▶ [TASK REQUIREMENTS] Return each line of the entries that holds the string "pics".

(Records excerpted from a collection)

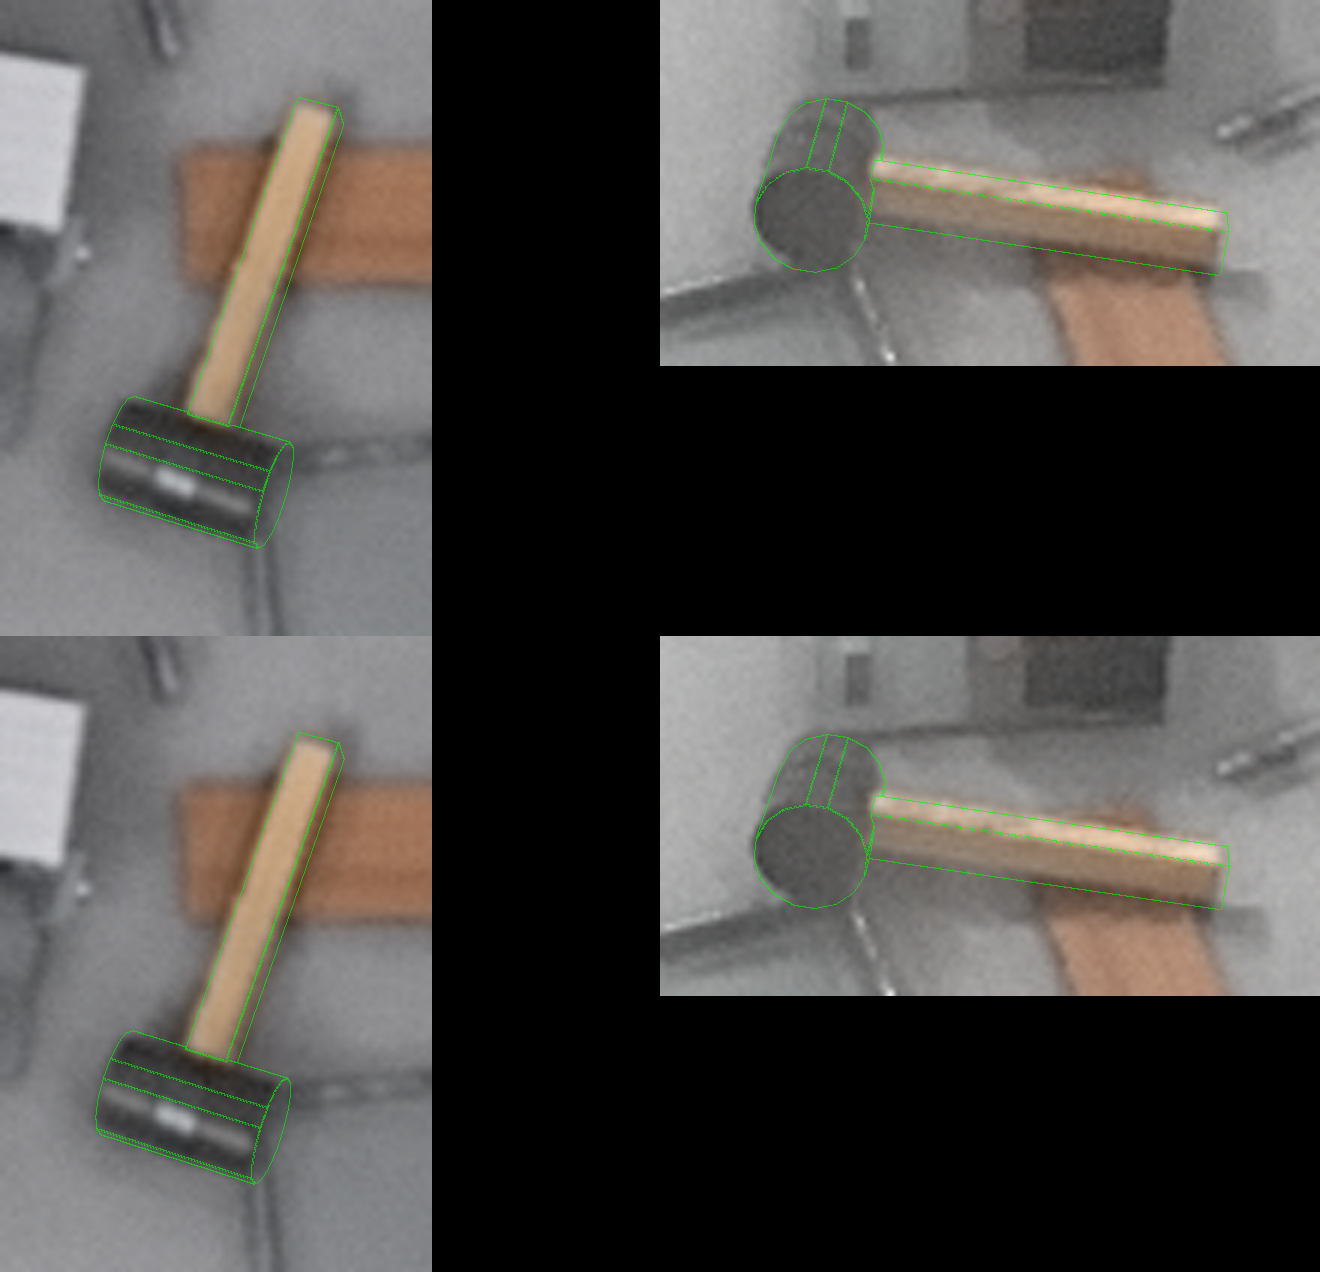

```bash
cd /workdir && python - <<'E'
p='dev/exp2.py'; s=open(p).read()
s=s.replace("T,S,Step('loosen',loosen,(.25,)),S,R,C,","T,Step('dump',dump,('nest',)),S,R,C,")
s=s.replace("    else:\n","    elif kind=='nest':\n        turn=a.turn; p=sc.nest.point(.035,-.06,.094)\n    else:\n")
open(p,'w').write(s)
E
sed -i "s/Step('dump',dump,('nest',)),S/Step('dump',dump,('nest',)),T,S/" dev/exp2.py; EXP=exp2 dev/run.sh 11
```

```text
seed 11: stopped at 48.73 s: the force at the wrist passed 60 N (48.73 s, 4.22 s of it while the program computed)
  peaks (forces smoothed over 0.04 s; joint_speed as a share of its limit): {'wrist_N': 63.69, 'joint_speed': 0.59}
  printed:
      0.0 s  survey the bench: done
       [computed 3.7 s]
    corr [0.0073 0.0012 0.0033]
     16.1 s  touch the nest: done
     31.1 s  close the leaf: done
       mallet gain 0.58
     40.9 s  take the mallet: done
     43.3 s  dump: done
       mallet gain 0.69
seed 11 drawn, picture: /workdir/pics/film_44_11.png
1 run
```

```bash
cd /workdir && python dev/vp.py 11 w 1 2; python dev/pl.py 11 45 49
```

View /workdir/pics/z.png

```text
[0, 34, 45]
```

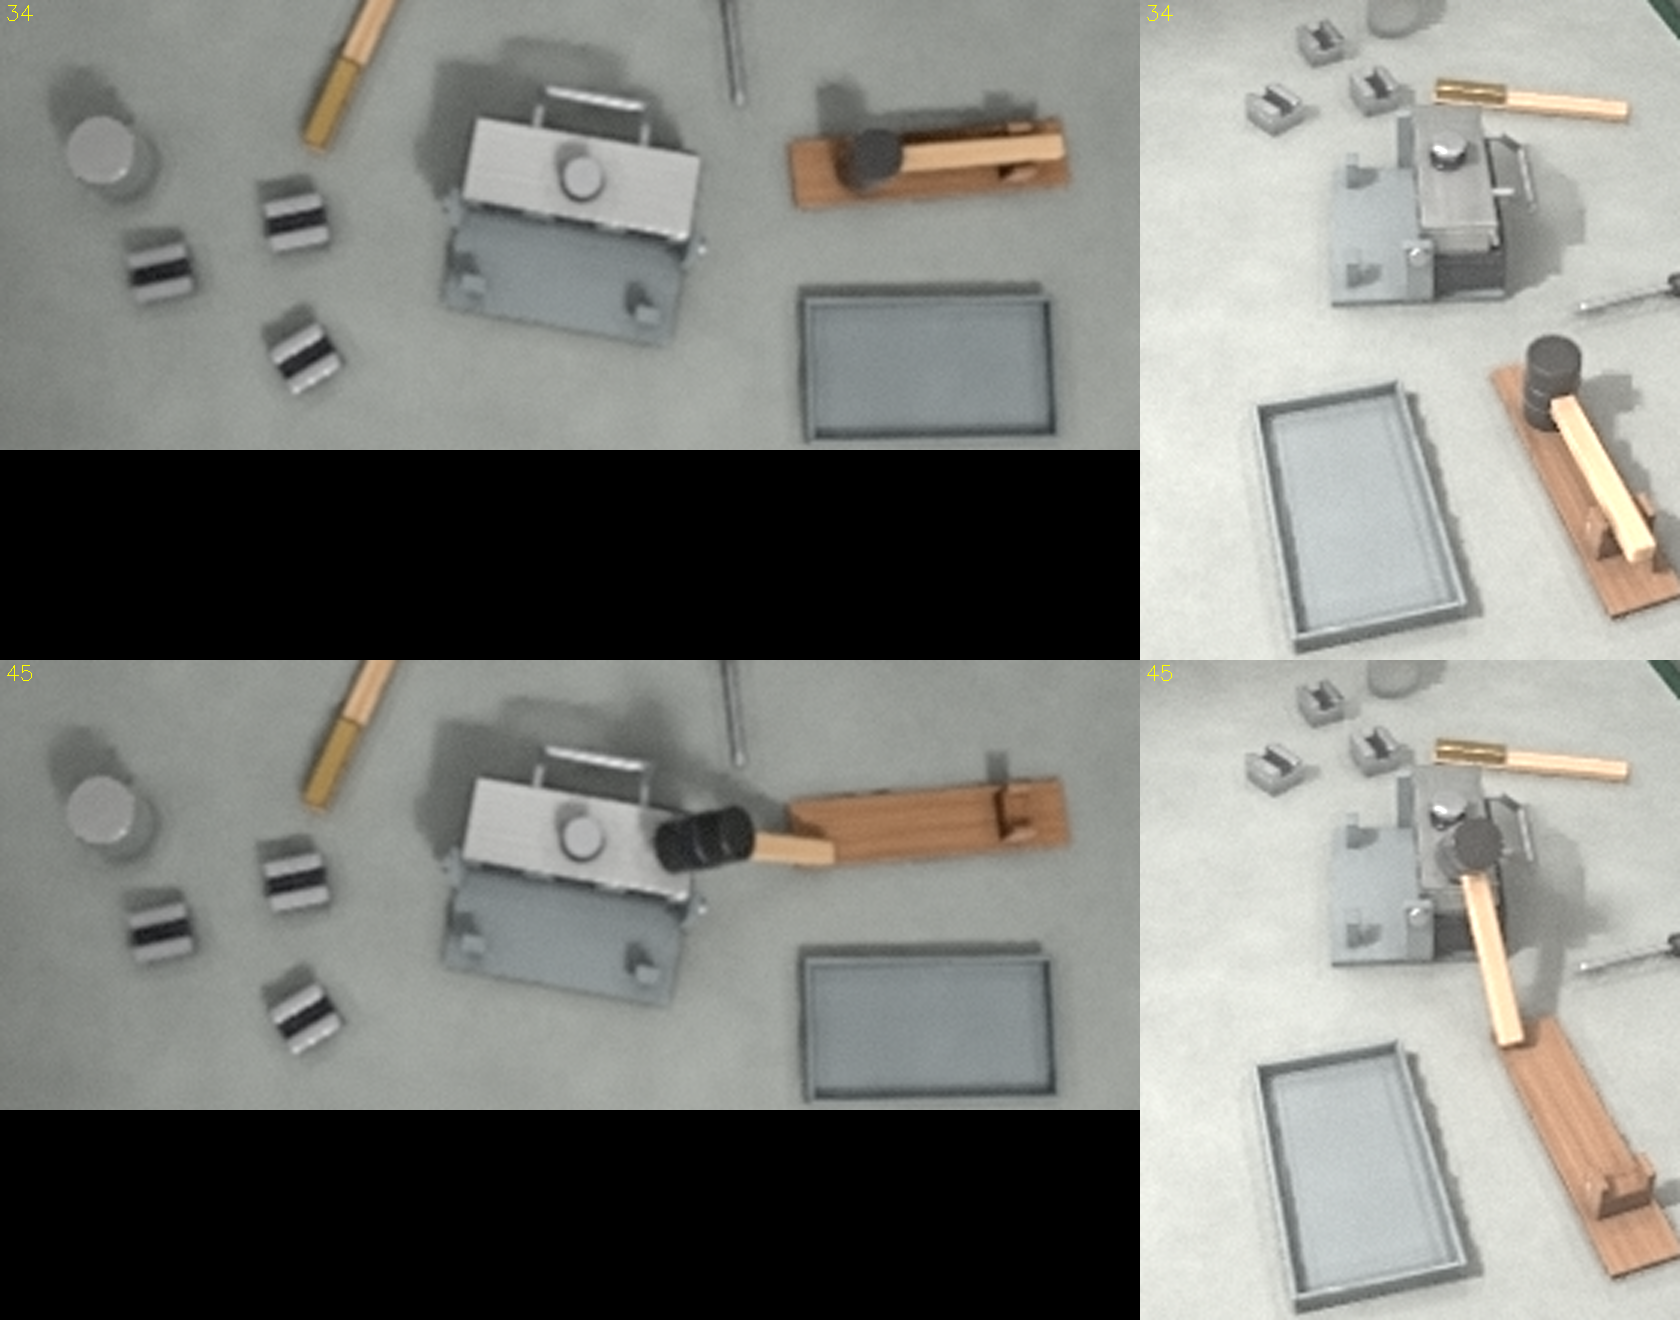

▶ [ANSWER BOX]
seed 11 drawn, picture: /workdir/pics/film_44_11.png
View /workdir/pics/z.png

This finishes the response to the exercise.